Share your dilemmas and get honest opinions from other Mumsnetters.

In wanting to read a happy book?

228 replies

ICantCopeAnymore · 31/05/2018 20:38

I suffer with PTSD and anxiety and I love reading. I'm really struggling with my mental health which is very up and down and books used to be my happy place.

More recently, I've found that everything I read is miserable. Full of death, cancer, illness, murder etc. Even the women's fiction books like Katie Fforde type literature have started going the same way, always including a young widow, a dreadful car accident, funerals and dying children. I was recommended "The Lido" and I've never sobbed so much through a book. It was supposed to be an uplifting, heartwarming read and it was about dreadful loneliness and death.

These things are all really triggering for me at the moment - AIBU in just wanting an escape from hospitals and death?

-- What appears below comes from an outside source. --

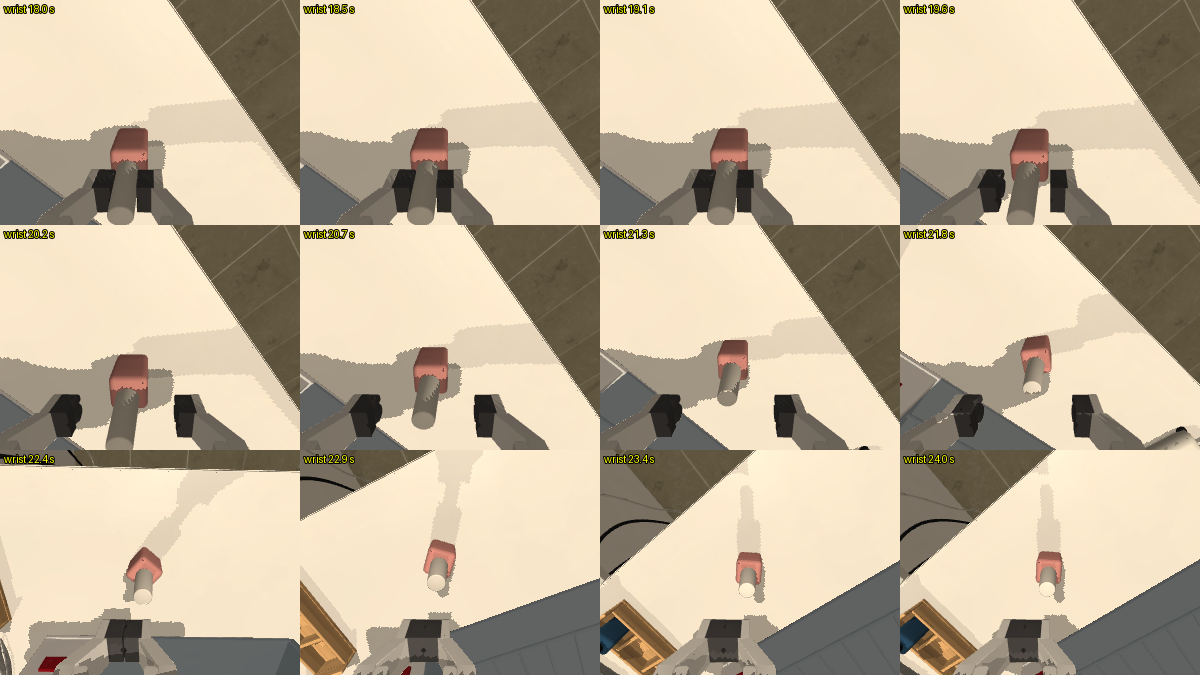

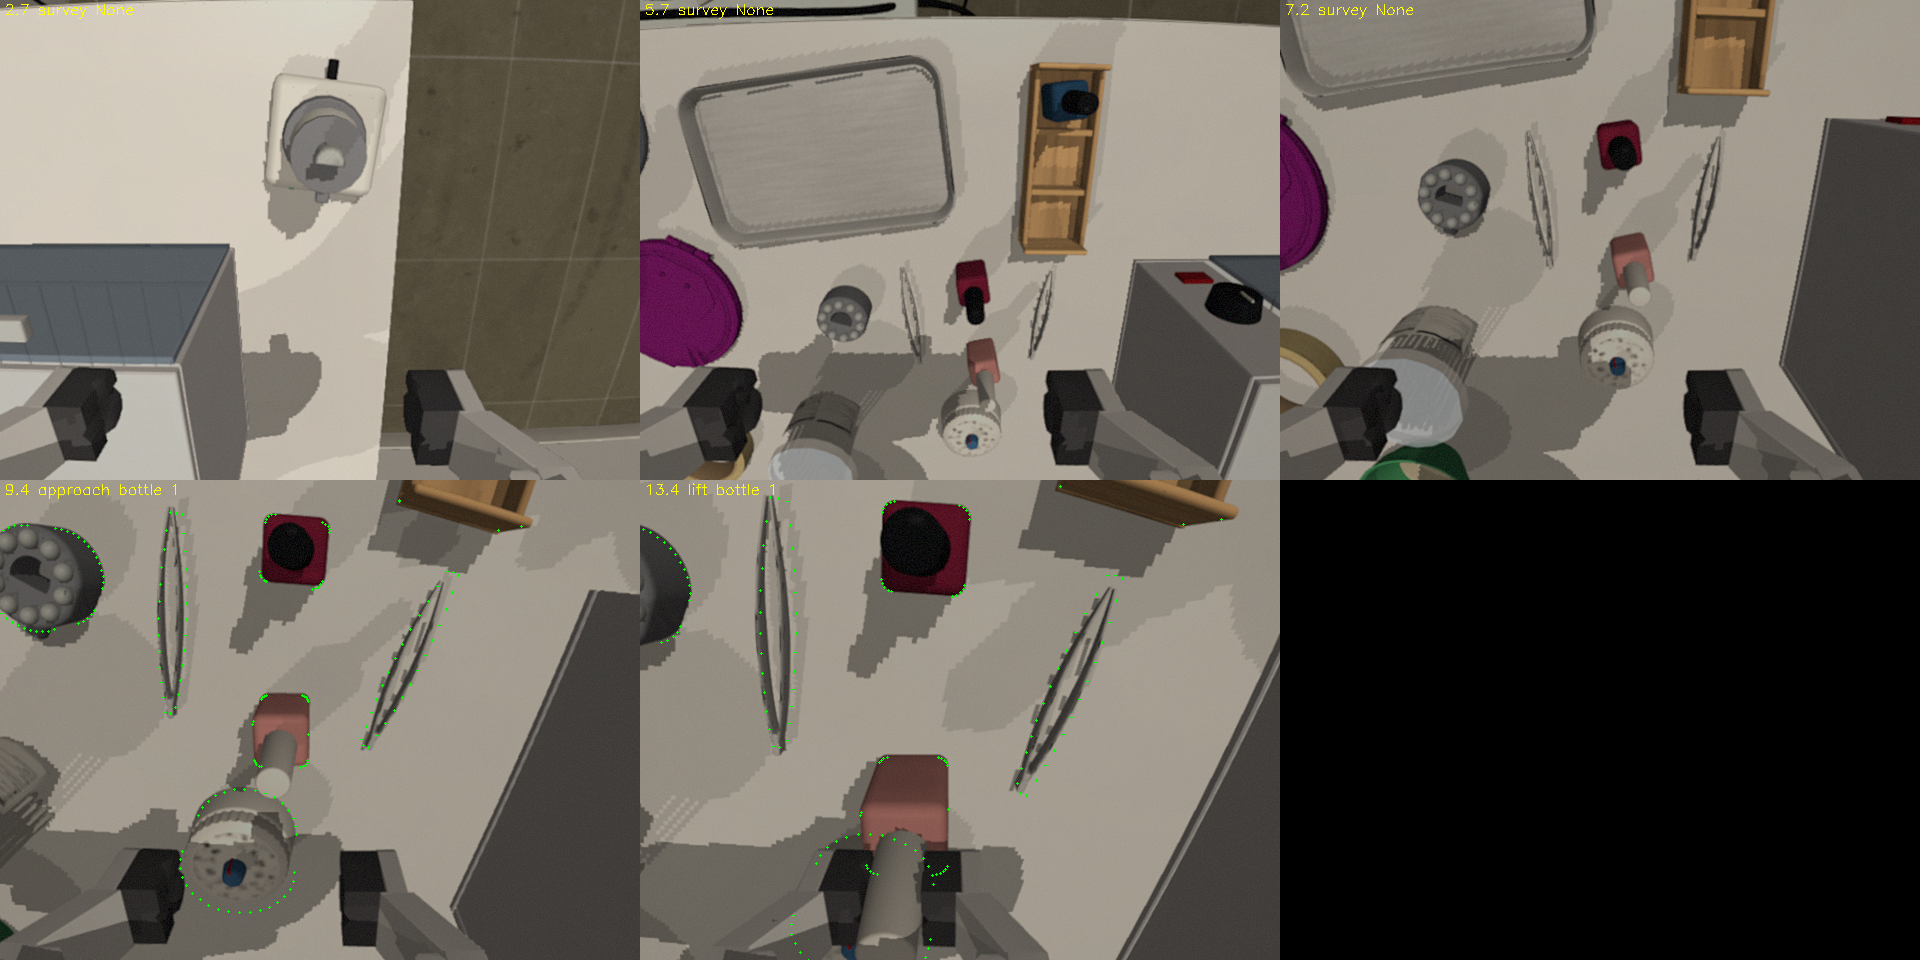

I feel like I can't read or watch TV any more without being bombarded with misery.

Can anyone recommend anything to read that isn't traumatic please?

Thank you Smile

OP posts:
sashh · 01/06/2018 12:39

The Handmaid's Tail is quite jolly

Did we read the same book? Or is it different to 'the handmaid's tale'?

Cecelia Aherne might be good, her stories are like contemporary fairy tales. 'If you could see me now' is about a 6 year old's imaginary friend who falls in love with a real woman.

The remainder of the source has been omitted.